Because it focuses on firms with the wherewithal to pay sizable cash dividends, this ETF's portfolio skews decidedly toward financially stable, established firms that frequently have enduring competitive advantages. Not surprisingly, roughly half of this fund's assets are staked in stocks that our analysts believe possess wide economic moats, many of them in the financial-services sector. Consider the likes of top holdings Bank of America, Citigroup, and J.P. Morgan. All three are financially sturdy banks with massive geographic footprints that dwarf most of the competition.

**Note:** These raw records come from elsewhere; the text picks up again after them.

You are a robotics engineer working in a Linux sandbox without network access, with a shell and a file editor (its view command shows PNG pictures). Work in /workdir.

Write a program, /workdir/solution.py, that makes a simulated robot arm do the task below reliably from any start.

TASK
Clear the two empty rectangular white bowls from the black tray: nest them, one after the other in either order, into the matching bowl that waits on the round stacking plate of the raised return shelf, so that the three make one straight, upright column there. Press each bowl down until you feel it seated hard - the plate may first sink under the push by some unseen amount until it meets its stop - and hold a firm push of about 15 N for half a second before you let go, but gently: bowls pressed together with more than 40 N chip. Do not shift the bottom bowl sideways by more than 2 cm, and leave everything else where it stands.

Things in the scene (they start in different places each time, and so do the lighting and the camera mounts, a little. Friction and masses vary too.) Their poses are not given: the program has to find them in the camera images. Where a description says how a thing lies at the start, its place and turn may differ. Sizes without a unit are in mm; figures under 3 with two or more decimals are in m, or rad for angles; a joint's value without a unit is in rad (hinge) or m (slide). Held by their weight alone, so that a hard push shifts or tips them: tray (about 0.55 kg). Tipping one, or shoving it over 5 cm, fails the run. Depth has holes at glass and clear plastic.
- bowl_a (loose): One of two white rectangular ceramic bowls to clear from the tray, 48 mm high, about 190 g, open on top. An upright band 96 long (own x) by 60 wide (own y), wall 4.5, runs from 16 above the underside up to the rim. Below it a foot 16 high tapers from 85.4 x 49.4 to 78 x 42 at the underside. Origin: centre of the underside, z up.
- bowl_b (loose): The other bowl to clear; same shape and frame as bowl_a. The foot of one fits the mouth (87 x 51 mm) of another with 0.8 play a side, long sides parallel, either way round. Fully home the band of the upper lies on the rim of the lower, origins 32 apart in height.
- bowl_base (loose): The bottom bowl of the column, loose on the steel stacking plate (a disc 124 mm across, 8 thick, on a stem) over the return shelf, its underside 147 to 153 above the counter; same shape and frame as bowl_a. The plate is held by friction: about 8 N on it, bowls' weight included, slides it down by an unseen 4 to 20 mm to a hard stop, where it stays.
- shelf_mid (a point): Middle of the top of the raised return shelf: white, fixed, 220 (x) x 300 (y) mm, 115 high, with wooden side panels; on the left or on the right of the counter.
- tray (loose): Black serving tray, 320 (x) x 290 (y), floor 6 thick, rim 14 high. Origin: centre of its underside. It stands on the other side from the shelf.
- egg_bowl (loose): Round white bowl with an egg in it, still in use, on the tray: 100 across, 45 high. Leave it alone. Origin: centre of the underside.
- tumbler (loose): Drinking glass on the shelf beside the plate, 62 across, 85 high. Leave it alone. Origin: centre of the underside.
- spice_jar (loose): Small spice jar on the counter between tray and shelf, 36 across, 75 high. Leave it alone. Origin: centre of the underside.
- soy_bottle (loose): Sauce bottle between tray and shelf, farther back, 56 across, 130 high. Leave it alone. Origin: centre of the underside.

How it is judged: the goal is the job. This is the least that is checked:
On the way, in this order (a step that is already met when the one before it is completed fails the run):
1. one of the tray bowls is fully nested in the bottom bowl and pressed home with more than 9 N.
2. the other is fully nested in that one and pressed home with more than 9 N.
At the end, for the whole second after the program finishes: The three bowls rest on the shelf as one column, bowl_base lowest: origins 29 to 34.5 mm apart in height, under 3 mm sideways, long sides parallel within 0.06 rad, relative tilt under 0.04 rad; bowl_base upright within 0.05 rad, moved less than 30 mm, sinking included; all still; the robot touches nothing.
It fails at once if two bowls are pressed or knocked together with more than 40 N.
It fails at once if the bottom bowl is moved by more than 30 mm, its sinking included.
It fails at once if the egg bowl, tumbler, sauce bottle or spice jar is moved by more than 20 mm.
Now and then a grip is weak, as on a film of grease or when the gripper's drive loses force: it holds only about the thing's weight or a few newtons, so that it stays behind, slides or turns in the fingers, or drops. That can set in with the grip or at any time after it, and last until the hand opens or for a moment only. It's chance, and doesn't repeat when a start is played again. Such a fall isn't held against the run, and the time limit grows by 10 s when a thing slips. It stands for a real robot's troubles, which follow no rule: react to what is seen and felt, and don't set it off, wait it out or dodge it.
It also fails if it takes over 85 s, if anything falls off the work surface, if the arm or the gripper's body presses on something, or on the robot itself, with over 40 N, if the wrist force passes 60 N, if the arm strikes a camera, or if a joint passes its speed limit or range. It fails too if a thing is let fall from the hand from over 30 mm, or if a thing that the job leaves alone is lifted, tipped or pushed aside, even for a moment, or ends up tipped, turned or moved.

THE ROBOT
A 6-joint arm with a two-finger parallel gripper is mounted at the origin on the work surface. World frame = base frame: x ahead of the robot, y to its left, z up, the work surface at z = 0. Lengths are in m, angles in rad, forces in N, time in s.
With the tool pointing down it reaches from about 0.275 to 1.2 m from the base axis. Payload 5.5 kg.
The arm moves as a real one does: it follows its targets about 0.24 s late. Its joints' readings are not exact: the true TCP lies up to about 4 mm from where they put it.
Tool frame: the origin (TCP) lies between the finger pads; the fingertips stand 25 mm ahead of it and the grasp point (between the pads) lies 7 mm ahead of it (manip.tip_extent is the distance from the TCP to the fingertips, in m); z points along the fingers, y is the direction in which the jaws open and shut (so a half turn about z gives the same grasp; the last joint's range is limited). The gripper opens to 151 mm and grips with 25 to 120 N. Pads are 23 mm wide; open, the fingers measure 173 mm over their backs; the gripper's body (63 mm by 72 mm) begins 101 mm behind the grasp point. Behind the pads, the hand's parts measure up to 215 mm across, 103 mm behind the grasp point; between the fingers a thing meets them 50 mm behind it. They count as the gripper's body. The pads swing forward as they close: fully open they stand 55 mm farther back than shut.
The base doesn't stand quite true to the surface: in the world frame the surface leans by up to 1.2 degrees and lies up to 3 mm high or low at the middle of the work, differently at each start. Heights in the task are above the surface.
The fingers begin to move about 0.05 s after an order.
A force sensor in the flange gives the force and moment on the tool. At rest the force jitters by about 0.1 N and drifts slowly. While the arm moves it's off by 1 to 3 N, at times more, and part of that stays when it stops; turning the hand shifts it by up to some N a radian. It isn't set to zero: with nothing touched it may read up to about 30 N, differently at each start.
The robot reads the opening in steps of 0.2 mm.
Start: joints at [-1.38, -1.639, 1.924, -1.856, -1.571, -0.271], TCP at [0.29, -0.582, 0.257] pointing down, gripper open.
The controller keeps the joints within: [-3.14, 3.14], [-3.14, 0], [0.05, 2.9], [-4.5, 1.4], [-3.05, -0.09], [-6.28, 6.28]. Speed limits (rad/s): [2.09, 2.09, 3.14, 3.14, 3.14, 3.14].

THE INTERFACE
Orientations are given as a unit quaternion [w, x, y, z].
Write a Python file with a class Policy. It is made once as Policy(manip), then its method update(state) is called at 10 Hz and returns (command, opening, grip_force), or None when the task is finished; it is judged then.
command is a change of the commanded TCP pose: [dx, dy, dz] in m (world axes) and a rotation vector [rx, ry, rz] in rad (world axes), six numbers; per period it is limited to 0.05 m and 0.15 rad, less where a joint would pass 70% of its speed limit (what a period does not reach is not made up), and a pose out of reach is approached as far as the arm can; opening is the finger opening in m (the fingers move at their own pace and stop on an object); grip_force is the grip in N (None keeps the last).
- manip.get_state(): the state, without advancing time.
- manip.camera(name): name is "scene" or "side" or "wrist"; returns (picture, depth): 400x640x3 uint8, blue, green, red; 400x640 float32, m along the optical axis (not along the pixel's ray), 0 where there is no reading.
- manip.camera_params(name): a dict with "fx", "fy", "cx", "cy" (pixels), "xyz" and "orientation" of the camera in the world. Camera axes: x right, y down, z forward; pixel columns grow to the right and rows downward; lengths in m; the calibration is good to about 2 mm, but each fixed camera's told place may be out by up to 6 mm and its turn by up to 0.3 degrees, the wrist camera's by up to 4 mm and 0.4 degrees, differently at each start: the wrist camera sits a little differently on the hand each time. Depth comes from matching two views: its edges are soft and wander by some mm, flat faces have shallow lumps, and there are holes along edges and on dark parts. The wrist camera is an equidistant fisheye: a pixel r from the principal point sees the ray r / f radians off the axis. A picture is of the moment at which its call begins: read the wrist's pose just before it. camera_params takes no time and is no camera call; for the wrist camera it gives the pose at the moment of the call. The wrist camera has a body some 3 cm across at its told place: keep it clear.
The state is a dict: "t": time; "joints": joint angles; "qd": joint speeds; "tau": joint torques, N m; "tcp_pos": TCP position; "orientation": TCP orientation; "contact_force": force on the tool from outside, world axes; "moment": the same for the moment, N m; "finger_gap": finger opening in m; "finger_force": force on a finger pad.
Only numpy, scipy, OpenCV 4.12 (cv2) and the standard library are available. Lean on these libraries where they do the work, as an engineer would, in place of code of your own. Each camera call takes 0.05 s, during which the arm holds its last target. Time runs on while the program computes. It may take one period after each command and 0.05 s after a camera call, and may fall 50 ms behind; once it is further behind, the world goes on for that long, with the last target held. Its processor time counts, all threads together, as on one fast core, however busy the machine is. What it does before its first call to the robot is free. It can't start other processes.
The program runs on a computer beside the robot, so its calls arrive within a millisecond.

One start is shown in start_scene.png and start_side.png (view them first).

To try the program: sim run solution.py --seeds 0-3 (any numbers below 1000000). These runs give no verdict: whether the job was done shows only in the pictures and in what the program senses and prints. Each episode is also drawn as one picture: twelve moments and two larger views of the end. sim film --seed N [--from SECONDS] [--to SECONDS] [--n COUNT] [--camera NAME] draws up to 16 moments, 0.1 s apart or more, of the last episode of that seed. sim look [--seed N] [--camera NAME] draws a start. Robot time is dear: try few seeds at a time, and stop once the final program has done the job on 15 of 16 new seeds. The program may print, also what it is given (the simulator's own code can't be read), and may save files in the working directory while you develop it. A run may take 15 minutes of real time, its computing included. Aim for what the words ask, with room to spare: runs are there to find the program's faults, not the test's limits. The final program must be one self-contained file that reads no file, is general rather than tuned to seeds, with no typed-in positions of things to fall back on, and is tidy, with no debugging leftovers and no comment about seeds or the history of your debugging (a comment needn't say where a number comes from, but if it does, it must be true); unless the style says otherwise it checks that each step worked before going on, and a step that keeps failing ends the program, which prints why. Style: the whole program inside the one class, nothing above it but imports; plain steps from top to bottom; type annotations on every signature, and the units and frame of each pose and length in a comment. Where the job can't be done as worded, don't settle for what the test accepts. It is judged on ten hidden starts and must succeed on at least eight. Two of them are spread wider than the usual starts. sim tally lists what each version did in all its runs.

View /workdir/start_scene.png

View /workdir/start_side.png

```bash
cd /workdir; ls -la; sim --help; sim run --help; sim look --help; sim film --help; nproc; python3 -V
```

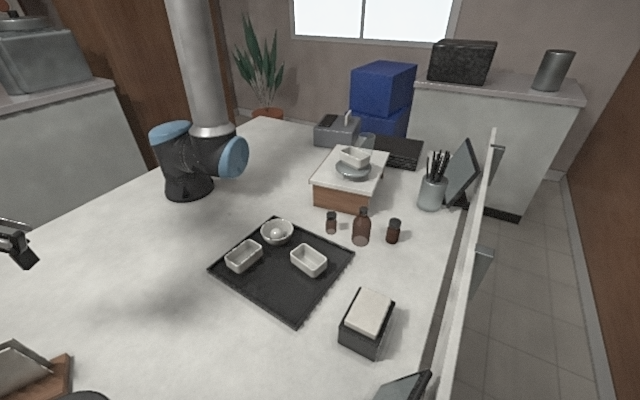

The fund's dividend focus spurs sector biases. It sports oversized financials and utilities weightings, for example, because those sectors are home to more companies that pay dividends. By the same token it treads lightly in the technology sector, as many tech companies reinvest in their businesses rather than pay dividends.
However, given the high-quality nature of this portfolio, we don't think these sector tilts significantly heighten risk. Furthermore, because this portfolio is broadly diversified across 350 dividend-paying stocks--only a small fraction of which warrant above-average risk ratings from our equity analysts--we wouldn't expect it to exhibit excessive volatility. Accordingly, we'd feel comfortable recommending this ETF with only a modest margin of safety. We'd be buyers at an 8% or greater discount to our fair value estimate.
Portfolio Construction
This ETF is tethered to the WisdomTree High-Yielding Equity Index. To construct the index, WisdomTree ranks the stocks in the WisdomTree Dividend Index by dividend yield and isolates the top 30%. It then weights those highest-yielding stocks by projected cash dividends. Thus, whereas relatively low-yielding realms like technology make the cut in the broader Dividend index, this fund is virtually devoid of such fare; instead, financial-services and industrial stocks abound. In addition, this fund is more concentrated among holdings, with the top 10 stocks soaking up nearly half of assets.
Fees
This isn't the cheapest large-cap ETF, but its 0.38% expense ratio is reasonable and well below that of comparable mutual funds.
Though not an explicit cost, each of this fund's holdings courts risk. We can express that risk as a percentage cost of equity. The COE represents the minimum return that an investor would accept for investing in a particular stock. It's also the rate at which our analysts discount a firm's forecasted cash flows in estimating its fair value. Thus, the riskier a firm, the higher its COE and, thus, the lower its fair value.
This ETF's fair value estimate is based on a weighted-average cost of equity of 10.34%, which is slightly below average owing largely to this ETF's higher-quality bent. We arrive at this fund's 10.72% hurdle rate by adding this COE to its 0.38% expense ratio.